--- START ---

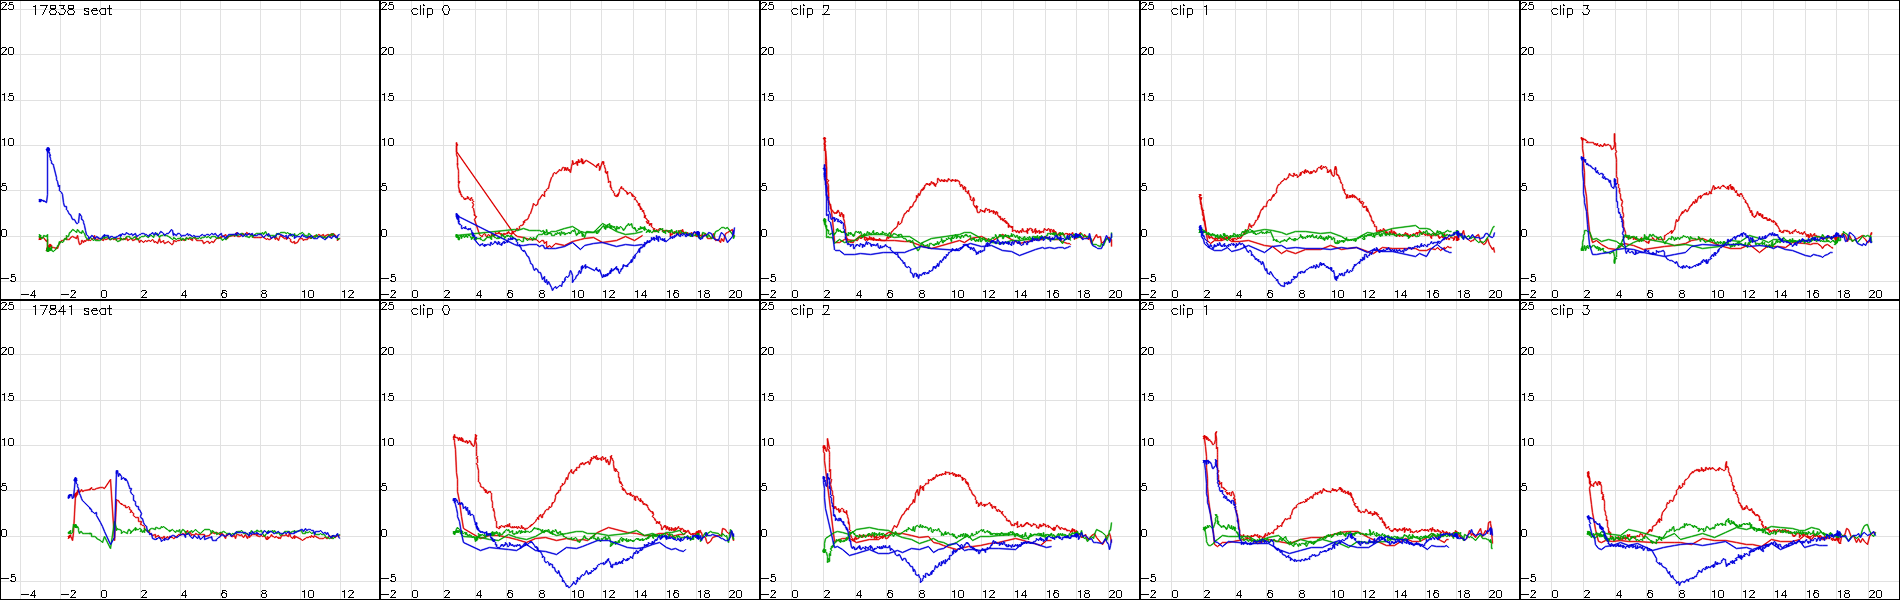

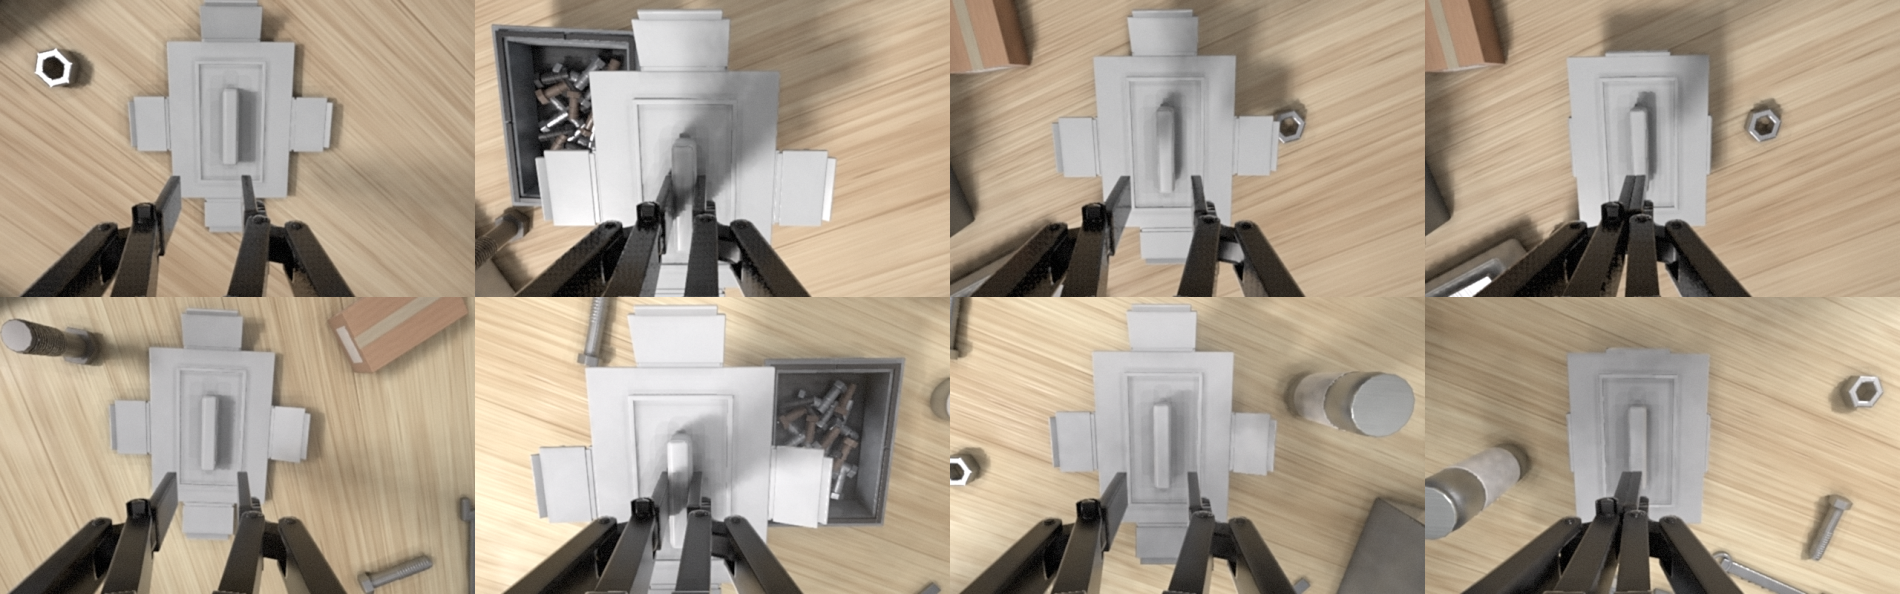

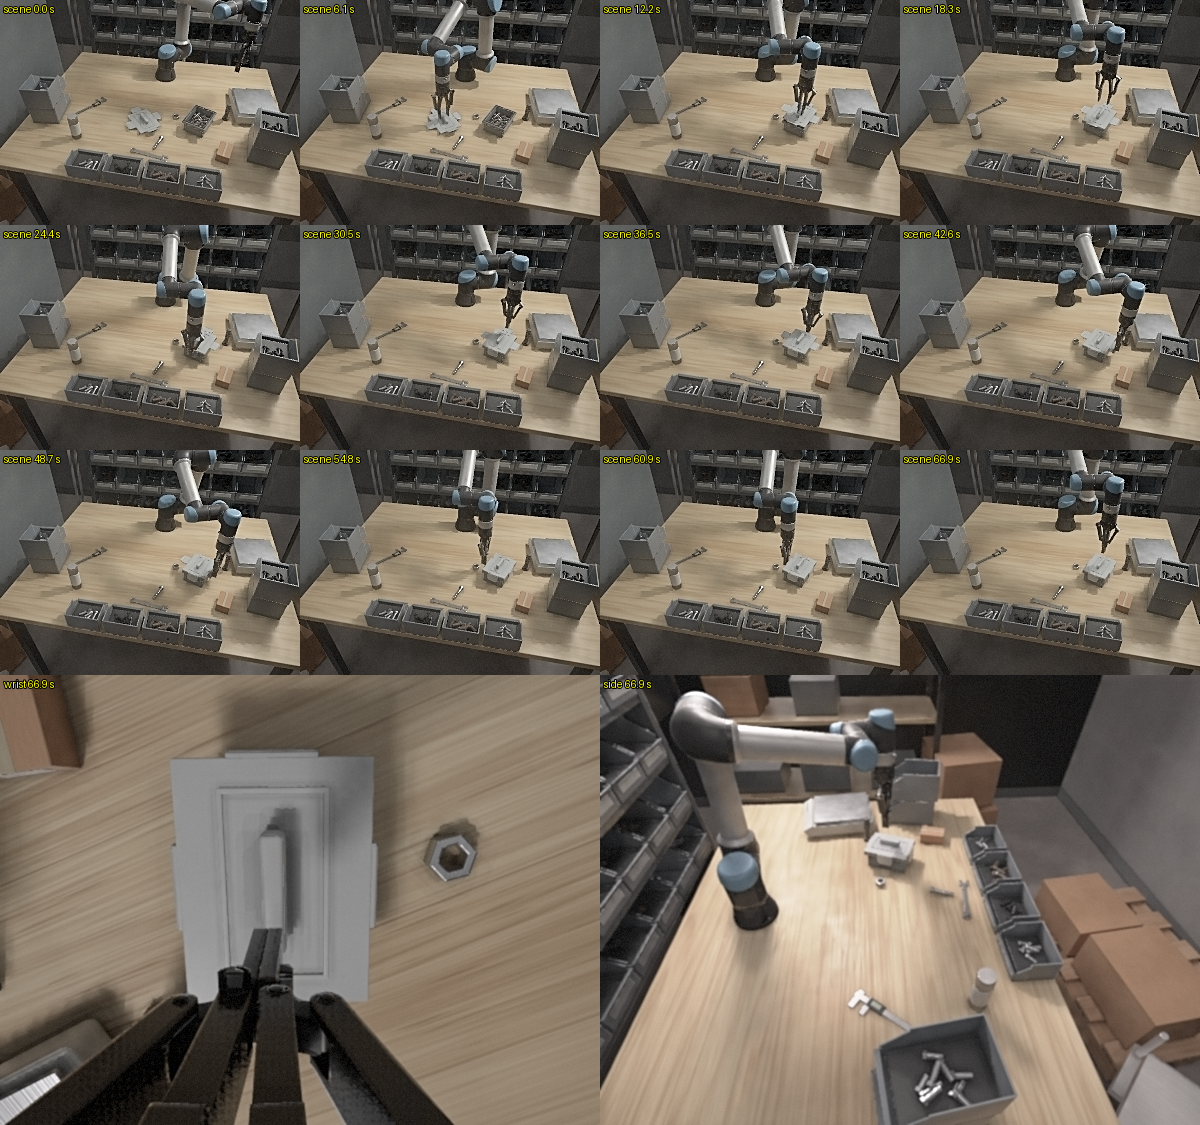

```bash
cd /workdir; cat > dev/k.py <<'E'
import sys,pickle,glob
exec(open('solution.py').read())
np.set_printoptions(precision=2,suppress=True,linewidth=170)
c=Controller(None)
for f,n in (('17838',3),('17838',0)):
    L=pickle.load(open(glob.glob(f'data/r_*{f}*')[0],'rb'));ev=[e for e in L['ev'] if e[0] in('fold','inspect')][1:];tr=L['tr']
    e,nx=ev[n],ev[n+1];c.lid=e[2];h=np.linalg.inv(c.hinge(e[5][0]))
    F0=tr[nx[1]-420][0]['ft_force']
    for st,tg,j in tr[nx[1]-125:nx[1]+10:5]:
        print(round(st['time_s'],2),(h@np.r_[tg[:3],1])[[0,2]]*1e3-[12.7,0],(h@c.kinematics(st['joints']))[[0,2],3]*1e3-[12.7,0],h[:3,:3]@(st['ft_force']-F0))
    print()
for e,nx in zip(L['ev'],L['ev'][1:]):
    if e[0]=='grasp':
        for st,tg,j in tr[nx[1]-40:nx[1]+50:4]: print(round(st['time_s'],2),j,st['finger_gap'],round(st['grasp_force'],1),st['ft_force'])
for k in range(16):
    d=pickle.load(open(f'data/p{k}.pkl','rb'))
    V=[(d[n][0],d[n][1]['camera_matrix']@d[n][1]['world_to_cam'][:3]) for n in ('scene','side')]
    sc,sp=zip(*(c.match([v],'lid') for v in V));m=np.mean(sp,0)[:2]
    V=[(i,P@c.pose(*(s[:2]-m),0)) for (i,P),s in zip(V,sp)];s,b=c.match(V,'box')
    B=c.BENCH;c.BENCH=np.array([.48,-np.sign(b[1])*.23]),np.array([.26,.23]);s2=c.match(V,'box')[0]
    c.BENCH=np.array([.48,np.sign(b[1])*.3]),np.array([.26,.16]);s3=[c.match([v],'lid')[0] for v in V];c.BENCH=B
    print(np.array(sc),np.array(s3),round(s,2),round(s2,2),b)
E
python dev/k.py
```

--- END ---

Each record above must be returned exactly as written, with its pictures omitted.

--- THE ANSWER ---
```bash
cd /workdir; cat > dev/k.py <<'E'
import sys,pickle,glob
exec(open('solution.py').read())
np.set_printoptions(precision=2,suppress=True,linewidth=170)
c=Controller(None)
for f,n in (('17838',3),('17838',0)):
    L=pickle.load(open(glob.glob(f'data/r_*{f}*')[0],'rb'));ev=[e for e in L['ev'] if e[0] in('fold','inspect')][1:];tr=L['tr']
    e,nx=ev[n],ev[n+1];c.lid=e[2];h=np.linalg.inv(c.hinge(e[5][0]))
    F0=tr[nx[1]-420][0]['ft_force']
    for st,tg,j in tr[nx[1]-125:nx[1]+10:5]:
        print(round(st['time_s'],2),(h@np.r_[tg[:3],1])[[0,2]]*1e3-[12.7,0],(h@c.kinematics(st['joints']))[[0,2],3]*1e3-[12.7,0],h[:3,:3]@(st['ft_force']-F0))
    print()
for e,nx in zip(L['ev'],L['ev'][1:]):
    if e[0]=='grasp':
        for st,tg,j in tr[nx[1]-40:nx[1]+50:4]: print(round(st['time_s'],2),j,st['finger_gap'],round(st['grasp_force'],1),st['ft_force'])
for k in range(16):
    d=pickle.load(open(f'data/p{k}.pkl','rb'))
    V=[(d[n][0],d[n][1]['camera_matrix']@d[n][1]['world_to_cam'][:3]) for n in ('scene','side')]
    sc,sp=zip(*(c.match([v],'lid') for v in V));m=np.mean(sp,0)[:2]
    V=[(i,P@c.pose(*(s[:2]-m),0)) for (i,P),s in zip(V,sp)];s,b=c.match(V,'box')
    B=c.BENCH;c.BENCH=np.array([.48,-np.sign(b[1])*.23]),np.array([.26,.23]);s2=c.match(V,'box')[0]
    c.BENCH=np.array([.48,np.sign(b[1])*.3]),np.array([.26,.16]);s3=[c.match([v],'lid')[0] for v in V];c.BENCH=B
    print(np.array(sc),np.array(s3),round(s,2),round(s2,2),b)
E
python dev/k.py
```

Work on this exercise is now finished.